The physical world is the great teacher. A computer scientist is inclined to think of physics as the one supreme computation that has been running for billions of years. One can partially characterize the laws of physics as being (a) parallel, (b) homogeneous, and (c) local.
Regarding parallelism, the idea is that the world's computation isn't localized in some hidden controller chip, the computation is taking place everywhere at once. If you toss a rock into a pool of water, you see the ripples spread out in every direction. Each bit of water is computing the appropriate motion, and these computations add up to what we see as waves.

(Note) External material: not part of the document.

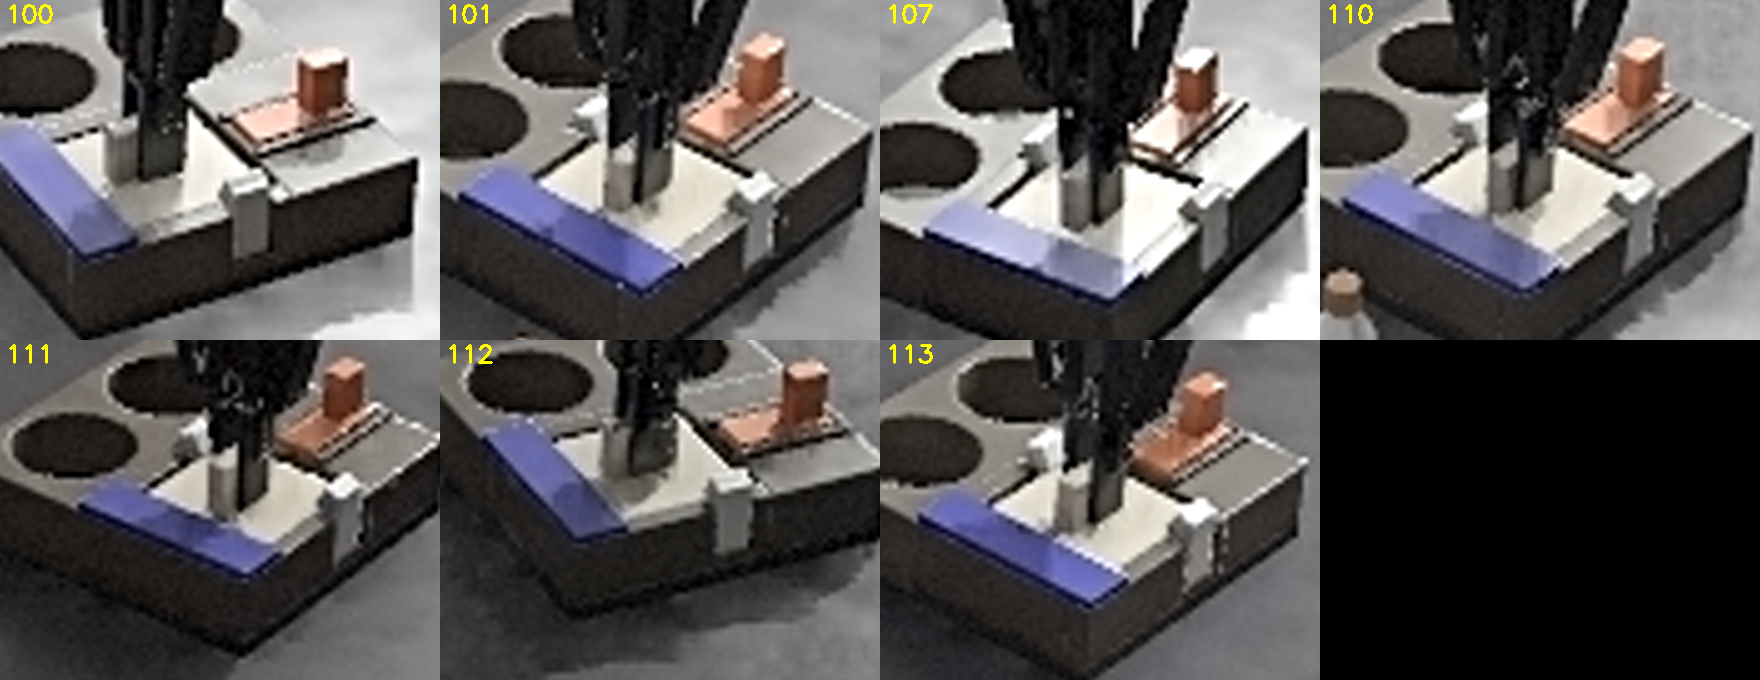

Homogeneity means that the same natural laws apply to all the objects in the system at every place and at every time. When objects seem to behave differently, these differences can be traced to special properties of the objects rather than to disturbances in the uniformity of physical law.
Locality expresses the notion that the state of an object or a region of the world will be updated solely on the basis of the immediately adjacent regions of the world. (What about gravity, like the pull of the Earth on the Moon? Isn't that action at a distance? Doesn't have to be. According to Einstein's General Theory of Relativity, Earth's mass warps the fabric of space-time, the warping propagates outward like a sag in a sheet, and the Moon moves in accord with the curvature of spacetime in its immediate neighborhood.) When we carry out the special types of physical simulations known as cellular automata or finite difference methods, we do implement locality. But in the case of the Pop Framework, we won't insist on locality. We'll feel free to have old-style 'actions at a distance' under which an object is attracted or repelled by an object that's nowhere near it.
In this chapter we'll focus first on implementing parallelism, and then on homogeneously applying Newton's laws of motion. That is, we allow a critter to access the positions and velocities of other critters, as if it could "see" them. Strictly speaking vision is local, by way of particle-photon interactions ? but we won't simulate down to this low a level.